Germany in Europe's Crisis

Europe still needs US leadership, but German role is also crucial

A POSTER in Bonn's central market square put it bluntly: ``Europa stirbt in Sarajewo'' (Europe is dying in Sarajevo). It referred to the ideal that has guided Western Europe since World War II: unity for the common good. Spurred by the menace from the East, the Europeans joined in building a stable, democratic community. The active leadership and immense power of the United States made it possible.

But when, at a moment of conspicuous danger, France excluded Germany from the common defense, US Secretary of State Dean Acheson filled the gap. NATO gave Germany the status and security that it needed.

Today, Sarajevo and all the horror and hypocrisy that go with it are poisoning both Europe and its relationship with America. Candidate Bill Clinton was right last year in urging that the Bosnian Muslims be allowed to have weapons to defend themselves. The Europeans, especially Britain and France, later demurred. They said it would only increase the killings (``create a level killing field'') and block ``negotiations.'' They knew Serbs had the upper hand.
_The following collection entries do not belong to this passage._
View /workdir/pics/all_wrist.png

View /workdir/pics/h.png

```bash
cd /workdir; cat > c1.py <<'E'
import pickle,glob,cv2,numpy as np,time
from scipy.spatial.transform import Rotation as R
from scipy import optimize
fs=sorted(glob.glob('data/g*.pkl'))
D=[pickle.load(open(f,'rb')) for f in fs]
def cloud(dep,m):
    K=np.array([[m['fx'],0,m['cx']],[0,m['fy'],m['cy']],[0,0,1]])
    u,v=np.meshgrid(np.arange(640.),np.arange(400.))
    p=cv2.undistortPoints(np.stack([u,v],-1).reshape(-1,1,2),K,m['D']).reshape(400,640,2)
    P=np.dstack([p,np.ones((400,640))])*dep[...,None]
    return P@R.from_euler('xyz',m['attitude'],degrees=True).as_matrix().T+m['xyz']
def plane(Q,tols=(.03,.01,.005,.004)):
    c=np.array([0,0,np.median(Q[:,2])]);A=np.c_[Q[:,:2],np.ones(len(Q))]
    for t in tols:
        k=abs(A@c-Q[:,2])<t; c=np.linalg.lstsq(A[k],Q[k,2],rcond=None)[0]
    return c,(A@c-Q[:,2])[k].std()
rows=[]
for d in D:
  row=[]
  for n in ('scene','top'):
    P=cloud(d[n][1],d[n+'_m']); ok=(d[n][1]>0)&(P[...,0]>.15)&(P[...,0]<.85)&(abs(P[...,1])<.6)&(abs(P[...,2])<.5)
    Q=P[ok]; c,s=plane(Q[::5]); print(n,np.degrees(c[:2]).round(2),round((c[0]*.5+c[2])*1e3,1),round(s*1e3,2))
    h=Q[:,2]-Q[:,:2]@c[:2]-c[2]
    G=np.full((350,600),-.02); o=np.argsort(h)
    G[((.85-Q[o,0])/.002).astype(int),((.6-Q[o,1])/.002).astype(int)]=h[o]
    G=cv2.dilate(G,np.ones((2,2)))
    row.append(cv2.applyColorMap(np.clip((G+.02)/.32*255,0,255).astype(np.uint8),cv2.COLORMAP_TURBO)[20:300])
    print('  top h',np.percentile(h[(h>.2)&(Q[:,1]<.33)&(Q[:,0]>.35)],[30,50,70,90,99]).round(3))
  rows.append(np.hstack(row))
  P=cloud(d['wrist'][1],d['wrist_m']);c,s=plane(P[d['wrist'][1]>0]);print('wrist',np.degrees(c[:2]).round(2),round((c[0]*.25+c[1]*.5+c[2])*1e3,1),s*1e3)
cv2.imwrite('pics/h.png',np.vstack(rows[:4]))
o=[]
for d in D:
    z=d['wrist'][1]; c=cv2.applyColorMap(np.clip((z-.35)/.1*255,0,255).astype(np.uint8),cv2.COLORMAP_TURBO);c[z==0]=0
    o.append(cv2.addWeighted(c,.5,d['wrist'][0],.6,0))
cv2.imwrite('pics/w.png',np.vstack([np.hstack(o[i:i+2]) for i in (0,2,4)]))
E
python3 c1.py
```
The ``negotiations'' and the killing continued. Anglo-French opposition to President Clinton's suggested air strikes against Serbian targets meant further that Serbia would need to pay no price for genocide.

Had the new Clinton administration pressed the point, as it did later with humanitarian air drops, lives would have been spared and the Serbs brought to real negotiation.

Time and again, when Washington proposed that pressure be put on Serbia, the British and French found reason to object. Open insult was not too strong, as in accusing the US of endangering their troops on the ground while not risking any of its own; nor was nonsense, in protesting that the shell-torn carcass of Sarajevo and its wretched survivors were not really under Serbian siege. London dismissed air strikes as not solving anything.

US Ambassador Madeleine Albright, then president of the United Nations Security Council, summoned it to a private meeting and read the riot act. It was unacceptable, ``unconscionable,'' for UN commanders openly to criticize the president of the US, she said. It was, in its way, the worst moment in the transatlantic association since President Eisenhower in 1956 blew the whistle on the Anglo-French invasion of Suez.

Europe has come a long way. The single market of the European Community is in place. But the goal of political union has faded. The focus has been lost. Europe must still face east - not to deal with Soviet aggression but with the unpredictable dangers of instability. Until the people of the former Soviet Union come to rest in orderly democratic states, there exists the possibility of one or more Yugoslavias - with nuclear weapons. Europe's mission today is to ward that off through trade, investment, and development, with all the social and cultural exchanges that bring normality. Germany plays a leading role.

As Europe's political bonds have loosened and economic strains increased, parochial interests and old suspicions have revived. Many now blame Germany for accelerating the Yugoslav conflict by hastening the recognition of independent Croatia. That was more a democratic than Machiavellian decision. German TV, immersed in the first wave of Serbian massacres and ethnic cleansing in Croatia in 1991, aroused Germans who had spent decades vacationing on the Dalmatian coast.

The Roman Catholic Church was drawn to its Croat co-religionists. The Christian Social Union (CSU) of strongly Catholic Bavaria is the often-fractious other half of Chancellor Helmut Kohl's Christian Democratic Union. Mr. Kohl needed no new trouble with the CSU. Why not recognition to give Croatia the possible protection of international standing? It was also popular. Other countries very soon followed suit.

GERMANY'S efforts to push European union in the face of growing doubts and its central bank's policy of high interest rates also have helped to revive the German bogeyman, especially in Britain.

It may be remembered that when the express train of German reunification was rushing forward in 1990, Prime Minister Margaret Thatcher convened a group of scholars to consider whether Germany could be trusted. France's President Francois Mitterand communicated his misgivings directly to the Soviets. Fortunately, President Bush and Mikhail Gorbachev helped set the switches so that the inevitable went smoothly.

Europe still needs US leadership. Washington should remind all concerned of Germany's importance in meeting the new challenge from the East. Today's Germany is firmly lodged in the West, but there remain nationalists who prefer a maneuverable middle position between East and West. It would be folly for petty Western politics to play into their hands.